Les moteurs thermiques sont de plus en plus efficients. Nous ne les éliminons pas. Mais bien sûr, les moteurs électriques sont autrement plus efficaces. A titre d’exemple, la quantité d’énergie transformée en traction de façon la plus optimale atteint 30 à 35% pour un thermique. Le reste, c’est du bruit et de la chaleur. Pour les moteurs électriques, on cherche à atteindre 100%, avec cette souplesse due à la gestion par le logiciel: le couple, l’accélération instantanée, etc.

Notre obsession est donc l’atteinte de 100% de rendement, et la gestion de l’énergie pure. On gagne si on réussit dans ces deux compartiments du jeu. Et il y a une partie de cours pure avec de bons pilotes justes et de la stratégie. Ces points-là ne changent pas.

Quelle sera l’évolution la plus spectaculaire pour nos voitures de demain?

Chez Nissan, nous appelons déjà cela «Mobilité intelligente». Le plus fascinant sera la possibilité d’intégrer tout un système de mobilité en tant que tel. Nous pourrons l’électrification, la connectivité avec l’environnement immédiat et une plus grande autonomie (2). Il n’y a pas une seule technologie mais la possibilité de coordonner quelque chose les trois pour arriver à choisi de plus facile, de plus excitant.
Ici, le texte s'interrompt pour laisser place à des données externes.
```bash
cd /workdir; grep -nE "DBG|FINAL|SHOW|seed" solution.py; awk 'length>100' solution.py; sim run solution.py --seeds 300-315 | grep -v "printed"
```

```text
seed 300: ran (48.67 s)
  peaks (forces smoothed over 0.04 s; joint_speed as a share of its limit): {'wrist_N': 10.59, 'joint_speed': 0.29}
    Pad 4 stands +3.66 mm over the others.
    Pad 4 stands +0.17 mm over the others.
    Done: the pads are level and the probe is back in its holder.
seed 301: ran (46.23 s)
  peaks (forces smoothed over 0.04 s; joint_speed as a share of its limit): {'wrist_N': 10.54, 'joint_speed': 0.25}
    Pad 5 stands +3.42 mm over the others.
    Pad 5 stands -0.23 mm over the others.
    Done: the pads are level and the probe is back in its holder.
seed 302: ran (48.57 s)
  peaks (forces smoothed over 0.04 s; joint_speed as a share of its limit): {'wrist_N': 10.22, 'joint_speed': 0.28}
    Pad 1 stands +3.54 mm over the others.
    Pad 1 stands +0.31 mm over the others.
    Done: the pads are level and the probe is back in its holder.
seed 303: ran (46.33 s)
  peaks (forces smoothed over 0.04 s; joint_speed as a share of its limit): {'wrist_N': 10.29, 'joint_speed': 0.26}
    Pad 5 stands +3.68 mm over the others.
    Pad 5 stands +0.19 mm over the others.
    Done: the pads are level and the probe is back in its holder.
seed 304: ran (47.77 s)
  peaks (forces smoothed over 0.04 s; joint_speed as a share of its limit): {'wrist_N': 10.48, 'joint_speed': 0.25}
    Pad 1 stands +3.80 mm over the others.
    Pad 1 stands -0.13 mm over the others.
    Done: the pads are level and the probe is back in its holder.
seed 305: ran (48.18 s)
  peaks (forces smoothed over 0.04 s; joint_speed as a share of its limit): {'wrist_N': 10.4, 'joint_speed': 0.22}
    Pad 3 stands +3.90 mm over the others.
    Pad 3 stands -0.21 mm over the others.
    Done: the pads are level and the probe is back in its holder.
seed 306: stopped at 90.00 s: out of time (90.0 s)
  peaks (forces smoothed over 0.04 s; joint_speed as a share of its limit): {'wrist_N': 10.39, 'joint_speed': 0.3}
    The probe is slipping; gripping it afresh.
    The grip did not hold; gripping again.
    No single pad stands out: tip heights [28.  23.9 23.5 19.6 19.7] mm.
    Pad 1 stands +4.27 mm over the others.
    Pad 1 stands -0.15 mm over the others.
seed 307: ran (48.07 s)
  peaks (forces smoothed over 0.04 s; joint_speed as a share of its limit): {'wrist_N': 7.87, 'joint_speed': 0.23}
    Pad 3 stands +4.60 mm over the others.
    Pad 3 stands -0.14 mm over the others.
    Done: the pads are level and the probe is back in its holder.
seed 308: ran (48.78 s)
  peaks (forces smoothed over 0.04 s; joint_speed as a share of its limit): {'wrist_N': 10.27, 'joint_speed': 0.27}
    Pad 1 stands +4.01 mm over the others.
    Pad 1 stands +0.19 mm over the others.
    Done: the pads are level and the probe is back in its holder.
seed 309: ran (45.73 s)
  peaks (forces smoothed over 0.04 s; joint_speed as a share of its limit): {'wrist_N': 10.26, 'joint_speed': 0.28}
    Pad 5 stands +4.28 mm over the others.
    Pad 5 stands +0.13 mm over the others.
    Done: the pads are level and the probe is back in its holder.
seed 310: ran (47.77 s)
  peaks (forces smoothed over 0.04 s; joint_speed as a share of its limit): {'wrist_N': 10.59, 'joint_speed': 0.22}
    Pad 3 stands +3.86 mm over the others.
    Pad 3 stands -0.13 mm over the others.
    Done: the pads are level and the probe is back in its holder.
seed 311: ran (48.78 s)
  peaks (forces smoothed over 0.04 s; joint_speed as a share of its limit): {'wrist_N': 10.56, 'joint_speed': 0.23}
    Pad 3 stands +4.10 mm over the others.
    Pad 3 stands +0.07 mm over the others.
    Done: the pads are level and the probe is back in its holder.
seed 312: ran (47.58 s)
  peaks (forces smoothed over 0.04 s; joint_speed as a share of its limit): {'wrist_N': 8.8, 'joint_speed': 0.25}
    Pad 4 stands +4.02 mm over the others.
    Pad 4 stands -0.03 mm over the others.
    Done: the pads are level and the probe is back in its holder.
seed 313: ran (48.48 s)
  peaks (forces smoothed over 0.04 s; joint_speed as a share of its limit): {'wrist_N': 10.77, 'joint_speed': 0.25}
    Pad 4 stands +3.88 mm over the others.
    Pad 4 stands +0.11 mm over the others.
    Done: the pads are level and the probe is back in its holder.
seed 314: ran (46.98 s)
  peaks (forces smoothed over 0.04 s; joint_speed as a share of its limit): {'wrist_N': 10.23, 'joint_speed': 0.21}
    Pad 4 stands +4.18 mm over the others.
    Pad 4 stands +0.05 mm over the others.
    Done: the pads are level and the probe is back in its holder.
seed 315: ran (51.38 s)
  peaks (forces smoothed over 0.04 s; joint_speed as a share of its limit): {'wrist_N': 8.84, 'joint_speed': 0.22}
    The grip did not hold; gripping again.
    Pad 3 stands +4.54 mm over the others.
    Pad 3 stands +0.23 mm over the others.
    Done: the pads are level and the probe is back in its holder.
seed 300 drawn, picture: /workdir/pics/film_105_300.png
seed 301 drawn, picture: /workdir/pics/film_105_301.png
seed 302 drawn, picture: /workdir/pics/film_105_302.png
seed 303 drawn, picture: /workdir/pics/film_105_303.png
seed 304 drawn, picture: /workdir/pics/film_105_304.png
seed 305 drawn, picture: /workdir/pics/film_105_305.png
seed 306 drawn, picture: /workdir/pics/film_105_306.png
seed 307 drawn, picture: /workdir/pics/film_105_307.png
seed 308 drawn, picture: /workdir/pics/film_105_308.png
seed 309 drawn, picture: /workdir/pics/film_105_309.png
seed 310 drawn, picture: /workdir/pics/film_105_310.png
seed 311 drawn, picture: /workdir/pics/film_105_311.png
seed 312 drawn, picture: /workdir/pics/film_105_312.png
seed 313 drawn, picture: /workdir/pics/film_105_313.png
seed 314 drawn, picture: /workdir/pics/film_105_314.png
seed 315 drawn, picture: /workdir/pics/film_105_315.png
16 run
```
Ne pas conduire quand c’est désagréable, éviter les accidents, et maximiser la gratification pour conduire librement là où on le peut. Ce sera cela, l’évolution la plus importante.

(1) Rowland a terminé 6e et Buemi 12e. La course a été remportée par le portugais Da Costa (DS Techeetah) dans le dernier tour, devant le hollandais Robin Frijns (Envision Virgin Racing) et l’anglais Mitch Evans (Jaguar racing).

(2) Il faut lire conduite autonome, et Nissan n’envisage pas d’autonomie complète à date, c’est-à-dire de voiture qui ne se conduit pas.